The data illustrate that the main contributor to the measured oil and grease values is from the partially soluble components instead of the dispersed oil. To consistently obtain values below 20 ppm, Resin A was required.

For fields where a greater percentage of the oil and grease value contributors are from the partially soluble components, both Resin A and Crude sorb are required.

Acknowledgment

The authors thank the management of Chevron U.S.A. Production Co. and Cetco for granting permission to publish this article.

References

Ray, J.P., and Engelhart, F.R., (eds.), Produced Water, Technological/Environmental Issues and Solutions, Environmental Science Research, Vol. 46, Plenum Press, New York, 1992.
Reed, M., and Johnsen, S., (eds.), Produced Water 2, Environmental Issues and Mitigation Technologies, Environmental Science Research, Vol. 52, Plenum Press, New York, 1996.
Means, C.M., and Braden, M.L., "Process for Removing Water-Soluble Organic Compounds from Produced Water," U.S. Patent 5,104,545, Apr. 14, 1992.
Means, C.M., and Braden, M.L., "Process for Removing Water-Soluble Organic Compounds from Produced Water," U.S. Patent 5,135,656, Aug. 4, 1992.
Beall, G.W., "Method of Removing Water-Insoluble Organic Contaminents from an Acidic Aqueous Stream," U.S. Patent 5,567,318, Oct. 22, 1996.
Ali, S.A., Hill, D.G., McConnell, S.B., and Johnson, M.R., "Process, optimized acidizing reduces production facility uspsets," OGJ, Feb. 10, 1997.

The Authors

Syed A. Ali is a technical advisor for Chevron U.S.A. Production Co. in New Orleans. He specializes in sandstone acidizing, formation damage control, rock-fluid interaction, mineralogy, and oil-field chemistry. Ali has an MS from Ohio State University and a PhD from Rensselaer Polytechnic Institute.

Larry R. Henry is a senior environmental advisor for Chevron U.S.A. Production Co.'s Gulf of Mexico deepwater and shelf business units. His primary technical focus is in treatment and in environmental and regulatory impacts of exploration and production wastewater discharges.
Henry is a 1969 graduate of St. Louis University and a member of SPE. He serves on several industry and agency cooperative committees working to improve the overall compliance, communication, and effectiveness of state and federal water discharge regulatory programs.

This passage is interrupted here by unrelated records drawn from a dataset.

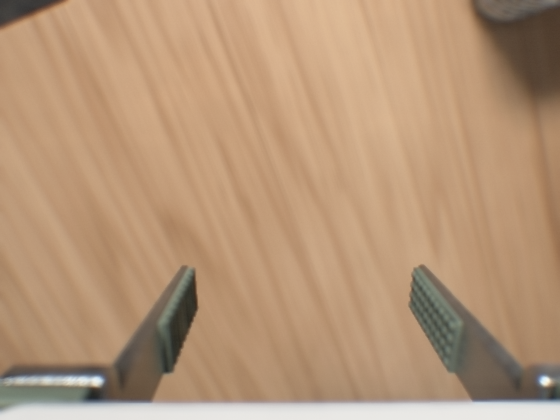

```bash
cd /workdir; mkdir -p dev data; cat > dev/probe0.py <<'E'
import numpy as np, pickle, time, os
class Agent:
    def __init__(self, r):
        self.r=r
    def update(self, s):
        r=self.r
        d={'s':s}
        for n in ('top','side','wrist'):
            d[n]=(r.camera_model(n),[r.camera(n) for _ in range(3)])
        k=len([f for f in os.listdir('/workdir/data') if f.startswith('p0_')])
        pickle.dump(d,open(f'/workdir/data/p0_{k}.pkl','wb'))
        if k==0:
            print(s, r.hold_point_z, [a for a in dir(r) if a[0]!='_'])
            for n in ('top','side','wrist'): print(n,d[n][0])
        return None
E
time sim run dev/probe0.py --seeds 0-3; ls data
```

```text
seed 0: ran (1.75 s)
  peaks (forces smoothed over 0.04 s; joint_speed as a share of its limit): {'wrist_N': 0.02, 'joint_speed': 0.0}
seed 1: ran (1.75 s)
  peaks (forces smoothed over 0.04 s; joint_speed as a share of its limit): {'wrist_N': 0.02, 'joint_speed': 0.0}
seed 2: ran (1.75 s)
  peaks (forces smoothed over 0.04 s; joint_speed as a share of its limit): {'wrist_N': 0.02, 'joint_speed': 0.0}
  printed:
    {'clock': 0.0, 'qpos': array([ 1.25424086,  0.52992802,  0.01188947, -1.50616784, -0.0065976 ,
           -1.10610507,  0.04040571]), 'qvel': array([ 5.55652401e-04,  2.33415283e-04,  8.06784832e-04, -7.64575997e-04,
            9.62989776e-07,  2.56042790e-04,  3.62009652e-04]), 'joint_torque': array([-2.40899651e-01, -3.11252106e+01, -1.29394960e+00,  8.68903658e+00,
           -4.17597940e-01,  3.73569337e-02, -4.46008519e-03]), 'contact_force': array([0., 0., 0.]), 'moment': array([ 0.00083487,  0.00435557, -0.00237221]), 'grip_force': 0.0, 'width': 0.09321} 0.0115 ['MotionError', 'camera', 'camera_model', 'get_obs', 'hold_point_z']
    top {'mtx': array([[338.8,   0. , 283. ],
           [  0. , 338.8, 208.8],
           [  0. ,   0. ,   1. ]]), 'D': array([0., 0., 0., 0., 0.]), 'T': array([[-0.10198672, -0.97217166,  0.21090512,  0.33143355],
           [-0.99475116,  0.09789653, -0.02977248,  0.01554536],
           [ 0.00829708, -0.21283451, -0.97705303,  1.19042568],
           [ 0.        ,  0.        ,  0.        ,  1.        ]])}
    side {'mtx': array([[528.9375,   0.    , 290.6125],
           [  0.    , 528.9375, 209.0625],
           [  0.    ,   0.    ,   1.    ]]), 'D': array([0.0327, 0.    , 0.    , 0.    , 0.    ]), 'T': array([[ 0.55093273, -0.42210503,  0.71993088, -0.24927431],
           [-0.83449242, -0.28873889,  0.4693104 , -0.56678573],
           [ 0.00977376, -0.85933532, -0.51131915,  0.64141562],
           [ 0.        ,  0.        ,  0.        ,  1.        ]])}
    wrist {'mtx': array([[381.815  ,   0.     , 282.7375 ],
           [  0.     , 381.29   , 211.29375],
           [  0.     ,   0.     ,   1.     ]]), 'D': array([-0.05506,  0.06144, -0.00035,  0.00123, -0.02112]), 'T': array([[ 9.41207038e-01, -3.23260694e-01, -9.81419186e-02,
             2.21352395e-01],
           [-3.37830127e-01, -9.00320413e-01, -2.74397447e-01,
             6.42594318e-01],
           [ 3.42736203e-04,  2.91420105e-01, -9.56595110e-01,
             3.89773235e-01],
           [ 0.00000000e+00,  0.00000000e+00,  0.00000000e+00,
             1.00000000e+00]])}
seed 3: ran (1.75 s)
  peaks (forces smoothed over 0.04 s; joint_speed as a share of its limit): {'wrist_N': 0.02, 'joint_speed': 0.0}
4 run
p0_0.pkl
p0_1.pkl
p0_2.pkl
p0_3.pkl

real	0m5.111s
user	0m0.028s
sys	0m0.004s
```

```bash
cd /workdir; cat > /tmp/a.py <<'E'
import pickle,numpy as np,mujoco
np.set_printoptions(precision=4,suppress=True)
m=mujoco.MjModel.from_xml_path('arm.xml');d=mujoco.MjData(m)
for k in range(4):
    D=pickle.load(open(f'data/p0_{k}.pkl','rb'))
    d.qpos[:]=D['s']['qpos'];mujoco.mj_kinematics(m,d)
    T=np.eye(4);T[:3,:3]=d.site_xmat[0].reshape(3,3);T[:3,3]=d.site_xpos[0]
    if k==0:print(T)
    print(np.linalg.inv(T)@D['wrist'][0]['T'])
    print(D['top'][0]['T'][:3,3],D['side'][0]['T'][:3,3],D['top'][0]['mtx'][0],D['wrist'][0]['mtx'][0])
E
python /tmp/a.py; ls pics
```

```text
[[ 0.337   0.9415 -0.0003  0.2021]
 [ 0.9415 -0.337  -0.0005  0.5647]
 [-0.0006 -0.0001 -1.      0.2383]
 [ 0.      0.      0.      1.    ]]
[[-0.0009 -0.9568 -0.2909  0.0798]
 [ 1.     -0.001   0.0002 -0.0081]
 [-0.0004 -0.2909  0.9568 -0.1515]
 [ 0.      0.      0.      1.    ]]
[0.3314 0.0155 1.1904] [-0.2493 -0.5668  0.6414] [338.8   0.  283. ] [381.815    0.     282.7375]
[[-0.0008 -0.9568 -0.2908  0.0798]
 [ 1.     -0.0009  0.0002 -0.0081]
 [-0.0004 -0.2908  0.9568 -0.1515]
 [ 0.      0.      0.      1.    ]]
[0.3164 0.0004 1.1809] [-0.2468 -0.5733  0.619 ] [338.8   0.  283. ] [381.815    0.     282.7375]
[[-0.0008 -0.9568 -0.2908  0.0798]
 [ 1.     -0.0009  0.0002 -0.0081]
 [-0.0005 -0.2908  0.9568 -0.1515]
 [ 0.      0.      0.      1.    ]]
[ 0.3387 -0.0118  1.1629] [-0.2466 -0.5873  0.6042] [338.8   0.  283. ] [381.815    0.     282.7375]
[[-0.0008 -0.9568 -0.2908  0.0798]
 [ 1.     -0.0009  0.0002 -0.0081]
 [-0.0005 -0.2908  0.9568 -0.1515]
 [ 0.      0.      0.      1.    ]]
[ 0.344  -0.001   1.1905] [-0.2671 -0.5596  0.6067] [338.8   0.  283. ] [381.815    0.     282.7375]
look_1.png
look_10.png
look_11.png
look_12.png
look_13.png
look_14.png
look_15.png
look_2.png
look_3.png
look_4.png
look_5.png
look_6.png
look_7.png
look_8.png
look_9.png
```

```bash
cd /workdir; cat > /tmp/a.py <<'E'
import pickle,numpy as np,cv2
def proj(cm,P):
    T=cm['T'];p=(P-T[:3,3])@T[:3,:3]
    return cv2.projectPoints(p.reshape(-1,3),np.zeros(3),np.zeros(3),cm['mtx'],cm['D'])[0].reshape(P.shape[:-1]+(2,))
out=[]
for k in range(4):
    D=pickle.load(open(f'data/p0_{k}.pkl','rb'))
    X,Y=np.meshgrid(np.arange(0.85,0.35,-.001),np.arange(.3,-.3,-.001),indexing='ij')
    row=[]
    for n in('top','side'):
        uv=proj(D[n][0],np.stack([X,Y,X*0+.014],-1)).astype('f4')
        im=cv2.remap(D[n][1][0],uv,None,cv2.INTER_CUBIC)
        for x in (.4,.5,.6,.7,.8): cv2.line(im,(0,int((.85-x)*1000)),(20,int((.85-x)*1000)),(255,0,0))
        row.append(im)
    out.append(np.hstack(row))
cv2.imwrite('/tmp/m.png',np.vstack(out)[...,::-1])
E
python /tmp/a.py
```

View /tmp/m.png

Jerald W. Darlington is technical director of Cetco a division of Amcol International. His main areas of interest include water treatment, flocculation, and filtration technology for industrial use. Darlington has a BS and MS in chemistry from Baylor University.

John Occapinti is manager of product development with the environmental offshore unit of Cetco. He has held various positions in the environmental wastewater treatment industry. His interests include the filtration and remediation of environmental sensitive fluids. Occapinti has a BS in chemical engineering from the University of Waterloo.